December 23, 2000
After sleeping late, we headed for a walk along the Mediterranean and a day at nearby Jaffa. Tel Aviv originally sprang up as a Jewish village (in the pre-Israel days) for people to live somewhere other than Jaffa (an Arab area). In the War of 1948, almost all the Arabs in Jaffa fled. There are a few families still there, but most of the area has been somewhat preserved (in contrast to modern Tel Aviv) as a quaint artists' colony. We tried to visit the home of Simon the Tanner (where Peter healed Tabitha), but it seems to no longer welcome pilgrims (the only word we could understand on the big sign outside was "forbidden" in Arabic). That was disappointing.
We met up with Elizabeth's mom and headed to Jerusalem for a night of sleep.
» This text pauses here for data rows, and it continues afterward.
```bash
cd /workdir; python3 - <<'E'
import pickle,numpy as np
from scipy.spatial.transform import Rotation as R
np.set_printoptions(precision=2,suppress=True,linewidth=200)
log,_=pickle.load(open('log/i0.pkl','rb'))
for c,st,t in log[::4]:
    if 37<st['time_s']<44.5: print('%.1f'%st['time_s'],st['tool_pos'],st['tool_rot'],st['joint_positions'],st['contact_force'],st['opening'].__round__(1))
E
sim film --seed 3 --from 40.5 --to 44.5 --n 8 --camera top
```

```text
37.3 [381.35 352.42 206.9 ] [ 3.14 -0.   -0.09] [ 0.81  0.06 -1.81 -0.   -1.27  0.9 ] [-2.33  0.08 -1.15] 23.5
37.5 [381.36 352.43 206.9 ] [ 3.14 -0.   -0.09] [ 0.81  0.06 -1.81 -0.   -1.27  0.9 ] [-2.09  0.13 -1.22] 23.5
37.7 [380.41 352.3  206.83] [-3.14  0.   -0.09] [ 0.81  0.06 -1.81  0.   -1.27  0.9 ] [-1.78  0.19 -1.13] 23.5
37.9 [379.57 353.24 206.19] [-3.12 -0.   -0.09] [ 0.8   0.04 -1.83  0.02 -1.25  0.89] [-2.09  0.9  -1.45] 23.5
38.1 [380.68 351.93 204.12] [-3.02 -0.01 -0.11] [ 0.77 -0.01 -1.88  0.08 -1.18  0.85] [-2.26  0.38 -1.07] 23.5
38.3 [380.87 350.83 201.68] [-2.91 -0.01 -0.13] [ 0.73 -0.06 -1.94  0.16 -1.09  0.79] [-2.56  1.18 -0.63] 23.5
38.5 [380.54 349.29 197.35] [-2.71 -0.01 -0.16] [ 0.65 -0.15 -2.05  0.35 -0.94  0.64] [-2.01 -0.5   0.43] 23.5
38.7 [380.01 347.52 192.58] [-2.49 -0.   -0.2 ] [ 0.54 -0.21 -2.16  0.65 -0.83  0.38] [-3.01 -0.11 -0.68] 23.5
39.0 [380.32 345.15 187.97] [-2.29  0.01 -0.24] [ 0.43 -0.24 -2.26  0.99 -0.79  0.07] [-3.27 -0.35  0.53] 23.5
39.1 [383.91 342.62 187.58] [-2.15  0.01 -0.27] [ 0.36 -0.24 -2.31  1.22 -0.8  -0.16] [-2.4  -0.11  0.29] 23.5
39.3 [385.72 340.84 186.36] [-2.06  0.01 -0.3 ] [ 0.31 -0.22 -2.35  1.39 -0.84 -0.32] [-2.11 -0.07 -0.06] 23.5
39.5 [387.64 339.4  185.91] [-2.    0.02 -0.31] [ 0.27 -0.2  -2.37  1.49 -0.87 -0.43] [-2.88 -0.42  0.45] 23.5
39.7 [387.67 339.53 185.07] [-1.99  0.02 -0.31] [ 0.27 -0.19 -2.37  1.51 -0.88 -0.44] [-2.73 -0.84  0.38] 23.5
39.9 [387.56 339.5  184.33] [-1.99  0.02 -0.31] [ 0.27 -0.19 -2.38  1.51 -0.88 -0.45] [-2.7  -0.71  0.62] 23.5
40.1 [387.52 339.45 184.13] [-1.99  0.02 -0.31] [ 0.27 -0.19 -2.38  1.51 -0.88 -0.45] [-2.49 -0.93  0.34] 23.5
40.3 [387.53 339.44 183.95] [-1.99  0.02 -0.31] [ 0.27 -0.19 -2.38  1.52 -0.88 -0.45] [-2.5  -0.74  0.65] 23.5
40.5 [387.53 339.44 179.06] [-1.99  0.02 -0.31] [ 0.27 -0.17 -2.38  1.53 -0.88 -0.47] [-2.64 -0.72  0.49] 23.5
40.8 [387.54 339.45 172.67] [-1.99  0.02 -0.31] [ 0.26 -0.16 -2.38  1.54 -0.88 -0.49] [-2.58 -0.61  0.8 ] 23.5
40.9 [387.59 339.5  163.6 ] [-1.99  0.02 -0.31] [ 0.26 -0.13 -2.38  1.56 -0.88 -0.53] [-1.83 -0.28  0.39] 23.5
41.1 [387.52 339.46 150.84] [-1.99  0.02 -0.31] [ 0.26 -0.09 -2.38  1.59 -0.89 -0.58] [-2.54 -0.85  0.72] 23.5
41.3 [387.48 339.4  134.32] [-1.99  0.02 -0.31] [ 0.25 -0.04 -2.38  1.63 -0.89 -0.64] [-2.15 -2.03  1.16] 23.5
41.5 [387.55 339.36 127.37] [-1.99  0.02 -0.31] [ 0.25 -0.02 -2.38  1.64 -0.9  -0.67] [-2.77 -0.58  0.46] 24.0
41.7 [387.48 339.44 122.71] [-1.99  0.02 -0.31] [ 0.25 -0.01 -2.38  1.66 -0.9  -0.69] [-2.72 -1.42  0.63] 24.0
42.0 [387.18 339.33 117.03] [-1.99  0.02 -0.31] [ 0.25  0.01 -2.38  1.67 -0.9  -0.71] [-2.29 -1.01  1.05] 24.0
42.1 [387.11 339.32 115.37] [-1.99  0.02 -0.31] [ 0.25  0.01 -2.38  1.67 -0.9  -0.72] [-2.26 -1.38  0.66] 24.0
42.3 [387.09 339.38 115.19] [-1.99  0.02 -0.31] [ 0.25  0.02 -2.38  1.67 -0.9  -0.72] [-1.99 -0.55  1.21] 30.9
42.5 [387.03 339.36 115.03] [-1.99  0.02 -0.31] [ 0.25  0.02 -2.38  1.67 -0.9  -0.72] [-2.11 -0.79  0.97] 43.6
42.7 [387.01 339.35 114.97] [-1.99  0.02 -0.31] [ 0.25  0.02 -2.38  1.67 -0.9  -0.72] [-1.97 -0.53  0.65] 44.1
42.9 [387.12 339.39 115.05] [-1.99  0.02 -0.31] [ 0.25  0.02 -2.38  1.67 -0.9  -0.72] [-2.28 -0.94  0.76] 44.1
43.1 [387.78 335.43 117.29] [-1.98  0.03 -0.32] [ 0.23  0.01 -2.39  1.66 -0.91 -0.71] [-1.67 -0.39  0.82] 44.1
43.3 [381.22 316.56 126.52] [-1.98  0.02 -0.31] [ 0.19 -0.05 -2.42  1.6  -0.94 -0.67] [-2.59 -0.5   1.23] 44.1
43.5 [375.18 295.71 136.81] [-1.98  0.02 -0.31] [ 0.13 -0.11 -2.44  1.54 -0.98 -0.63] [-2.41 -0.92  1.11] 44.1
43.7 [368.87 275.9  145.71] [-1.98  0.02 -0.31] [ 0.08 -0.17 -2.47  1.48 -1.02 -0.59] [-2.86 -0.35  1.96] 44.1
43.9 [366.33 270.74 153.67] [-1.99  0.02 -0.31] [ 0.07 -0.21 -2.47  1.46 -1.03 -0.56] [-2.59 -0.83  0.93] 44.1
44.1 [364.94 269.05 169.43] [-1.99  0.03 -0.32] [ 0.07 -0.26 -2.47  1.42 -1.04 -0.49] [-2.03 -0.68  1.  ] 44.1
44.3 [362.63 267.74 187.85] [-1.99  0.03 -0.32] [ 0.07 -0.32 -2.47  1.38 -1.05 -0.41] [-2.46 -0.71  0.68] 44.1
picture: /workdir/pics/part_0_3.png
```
Unfortunately, we were staying at a hostel near the Damascus Gate (portal for taxis to the West Bank - a lot of shouting, "Ramallah, Ramallah, Ramallah"). That night, there seemed to be something happening, so we went outside to investigate the commotion below. Busses full with Orthodox Jews were driving on the narrow street on their way to the Wailing Wall. Soldiers stopped all traffic to let the busses through and then walked beside them. The lights were on inside the bus, just enough to make out the recognizable silhouette of an Orthodox worshipper. Common sense would dictate taking one of the many other routes to the Wall (not one through predominantly Arab areas), but there seemed to be something deliberate at work. The Palestinian youth seemed to take a certain amount of pleasure - and emotional release - from shooting loud fireworks off near the bus.
A restful night was had by us nonetheless.